“Asciugare” i ricorsi è possibile?

 dal blog di Max Bruschi, 21.8.2013

Il Ministro dell’istruzione, dell’università e della ricerca Maria Chiara Carrozza prende atto della marea di ricorsi da cui il dicastero è sommerso. Non stupisce, a dire la verità, la dimensione record del fenomeno, visto che il Miur è una macchina i cui interventi riguardano milioni di persone, tra “amministrati” (i dipendenti) e (termine brutto, ma che rende) utenti (studenti e famiglie), senza dimenticare i fornitori.

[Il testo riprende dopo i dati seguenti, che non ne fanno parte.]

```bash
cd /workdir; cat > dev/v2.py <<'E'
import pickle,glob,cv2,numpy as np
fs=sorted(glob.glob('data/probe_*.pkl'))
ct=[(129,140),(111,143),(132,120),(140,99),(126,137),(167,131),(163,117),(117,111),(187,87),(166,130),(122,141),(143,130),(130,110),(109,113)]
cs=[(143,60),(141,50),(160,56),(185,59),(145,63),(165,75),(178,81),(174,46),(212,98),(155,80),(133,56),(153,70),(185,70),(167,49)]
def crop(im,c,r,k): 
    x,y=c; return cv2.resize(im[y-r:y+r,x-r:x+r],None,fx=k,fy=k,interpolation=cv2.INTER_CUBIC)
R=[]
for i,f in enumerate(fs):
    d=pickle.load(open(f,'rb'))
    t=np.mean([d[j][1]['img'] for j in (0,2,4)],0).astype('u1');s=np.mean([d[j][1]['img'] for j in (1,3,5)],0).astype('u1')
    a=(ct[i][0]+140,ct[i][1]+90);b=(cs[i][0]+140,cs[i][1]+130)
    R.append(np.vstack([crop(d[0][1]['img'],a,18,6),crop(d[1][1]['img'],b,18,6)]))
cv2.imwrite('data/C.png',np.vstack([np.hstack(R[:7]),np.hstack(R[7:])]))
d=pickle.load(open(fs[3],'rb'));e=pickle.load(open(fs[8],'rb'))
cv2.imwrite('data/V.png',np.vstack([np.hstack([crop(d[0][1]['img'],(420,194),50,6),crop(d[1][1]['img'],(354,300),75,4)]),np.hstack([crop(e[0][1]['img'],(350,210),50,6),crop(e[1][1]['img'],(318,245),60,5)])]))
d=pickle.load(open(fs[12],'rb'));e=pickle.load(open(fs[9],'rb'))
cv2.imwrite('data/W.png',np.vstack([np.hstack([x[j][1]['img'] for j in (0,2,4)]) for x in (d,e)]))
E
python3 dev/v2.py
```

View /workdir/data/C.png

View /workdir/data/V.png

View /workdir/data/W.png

Numeri eterni, si direbbe: ma l’attuale impennata non si spiegherebbe se non si prendesse in considerazione l’effetto del web. Attraverso il mondo virtuale gli interessi concreti si coalizzano, trovano sponde, scambiano strategie e documenti; ogni loro vittoria genera la sensazione (reale o illusoria, poco importa) che le magistrature siano il grimaldello che tutte le porte può aprire, e dunque funge da detonatore per i ricorsi più impensabili. A volte basta una “sospensiva”, con la sentenza di merito che non arriva mai, e zac, ecco il soccorrevole ope legis e orde di miracolati a scalzare chi, con le proprie forze, sperava di aver raggiunto la meta.

Il tributo a Temi è altissimo: si va dall’ossessione per le procedure, che lascia in secondo piano le preoccupazioni didattiche al costo sociale della totale incertezza del diritto e del riconoscimento del merito; dalla paralisi dell’Amministrazione ai costi economici che ricadono, in fondo, sull’intero Paese. Con l’ulteriore, orrenda e classista discriminazione tra chi si è pagato un avvocato e chi ha accettato serenamente il verdetto.

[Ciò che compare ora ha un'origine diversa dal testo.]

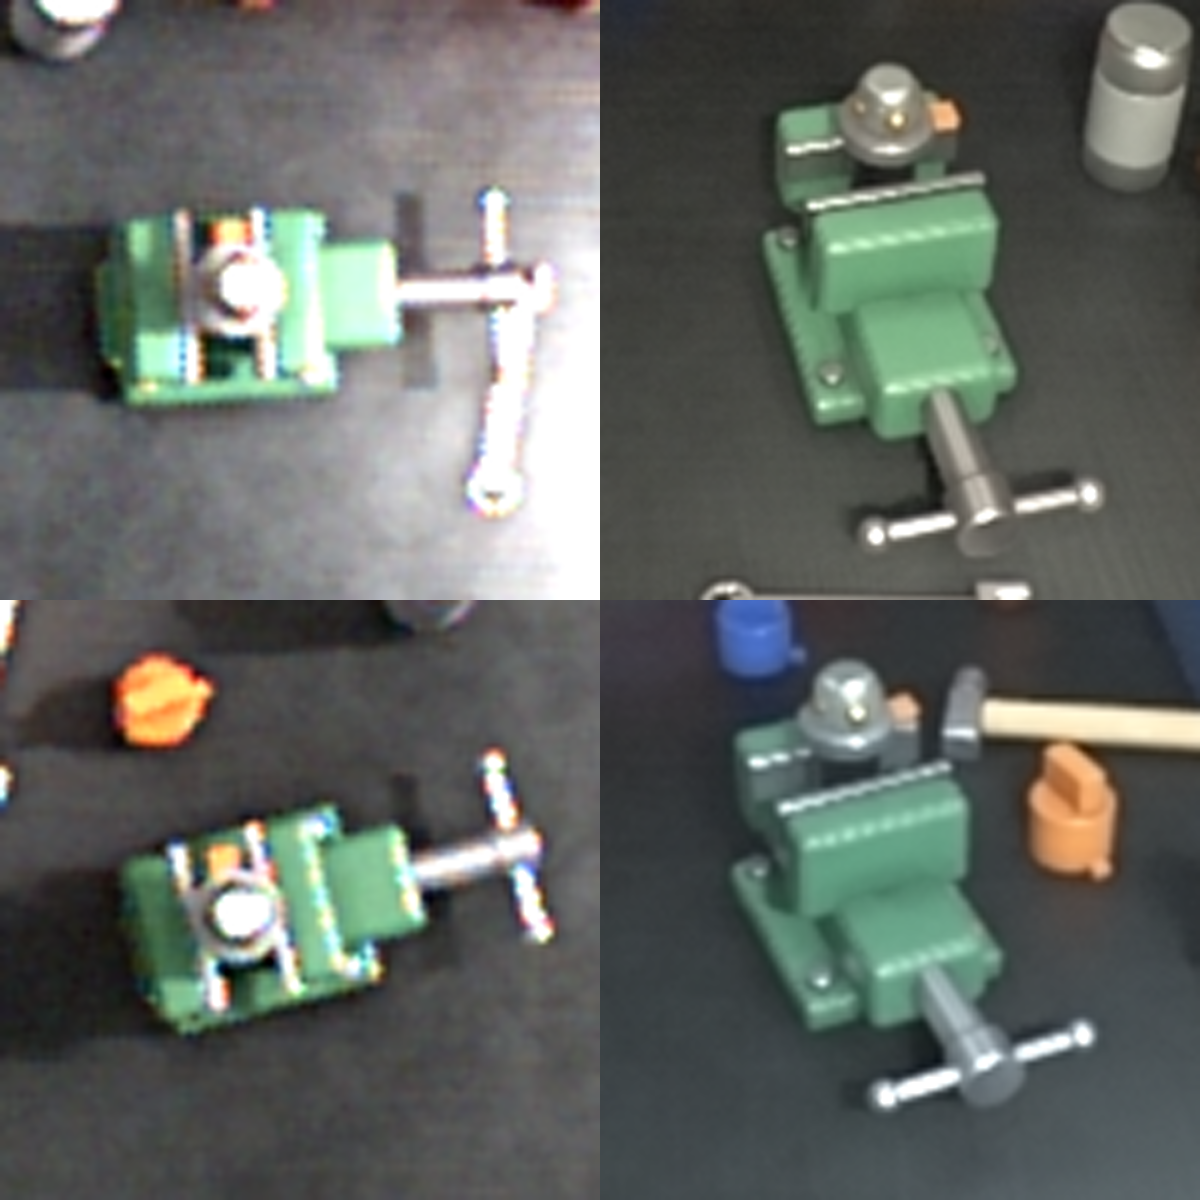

Ora, sarebbe errato, però, scambiare causa ed effetto. Non si possono addossare a giudici e ricorrenti colpe che, spesso, sono altrove. Primo, la normativa scolastica è un guazzabuglio. Non che sia inestricabile, ma si dura ovviamente fatica a costruire atti di normazione secondaria (regolamenti, decreti) che siano a prova di bomba. E ci vuole un certo coraggio per spiegare al ministro o al parlamentare che no, quella cosa lì proprio non si può fare. Né soccorrono, anzi, le note e le circolari, comoda scorciatoia che termina per lo più in un baratro, perché (giustamente) considerate dalle magistrature come giuridicamente inefficaci. Aggiungiamoci il vizio della “lex specialis”: un conto infatti è tutelare le peculiarità, là ove sussistono, altro conto è accamparle “a prescindere”.

Infine, condiamo il tutto con il barocchismo nelle procedure e i passaggi sotto il giogo di altre amministrazioni che, specie quando si tratta di “conti”, invertono, dopo troppe solenni fregature, l’onere della prova. E vai, ad esempio, a dimostrare che le indicazioni nazionali per i licei non comportano oneri aggiuntivi per la finanza pubblica, quando qualche tuo distratto funzionario ha scritto fantasiosamente il contrario. Ma questo è solo lo sfondo. La sventurata navicella del nomoteta più volenteroso, infatti, prima di arrivare in porto deve attraversare tempeste, arrembaggi, ammutinamenti o ammuine dell’equipaggio. La “composizione degli interessi” e le pressioni, i ghiribizzi del politico o del sindacalista di turno, l’arrendevolezza di qualche amministratore rassegnato, l’irresponsabilità generata (a volte) da una produzione normativa fatta da una sorta di anonimo “collettivo”, dove manone e manine alterano e scassano l’impianto originario e producono colabrodi figli di nessuno. Gli esempi, anche recenti, si sprecano, ed elencarli, facendone la storia, sarebbe lungo e in questo momento fuori luogo. M

a chi voglia ripercorrere le tracce, che so, del concorso a presidi siciliano o delle “code/pettine” potrà, sulla base del noto, intuire anche il non così chiaramente noto. E allora? Se l’analisi è condivisa, anche le ricette lo sarebbero. A partire da quella norma delega per un testo unico in materia di scuola, ricompresa nel ddl semplificazioni, che potrebbe essere un’occasione (se opportunamente emendata) o tramutarsi nella cristallizzazione compilativa della catastrofe. Passando per il “non possumus” da contrapporre alle interferenze di chicchessia e per la predisposizione e l’utilizzo non episodico di banche dati sulle sentenze e sullo stato dell’arte del contenzioso. Per finire con la tutela di chi, nell’Amministrazione, fa il proprio dovere costi quel che costi o potrebbe anche farlo, se non si sentisse troppo spesso nudo e solo.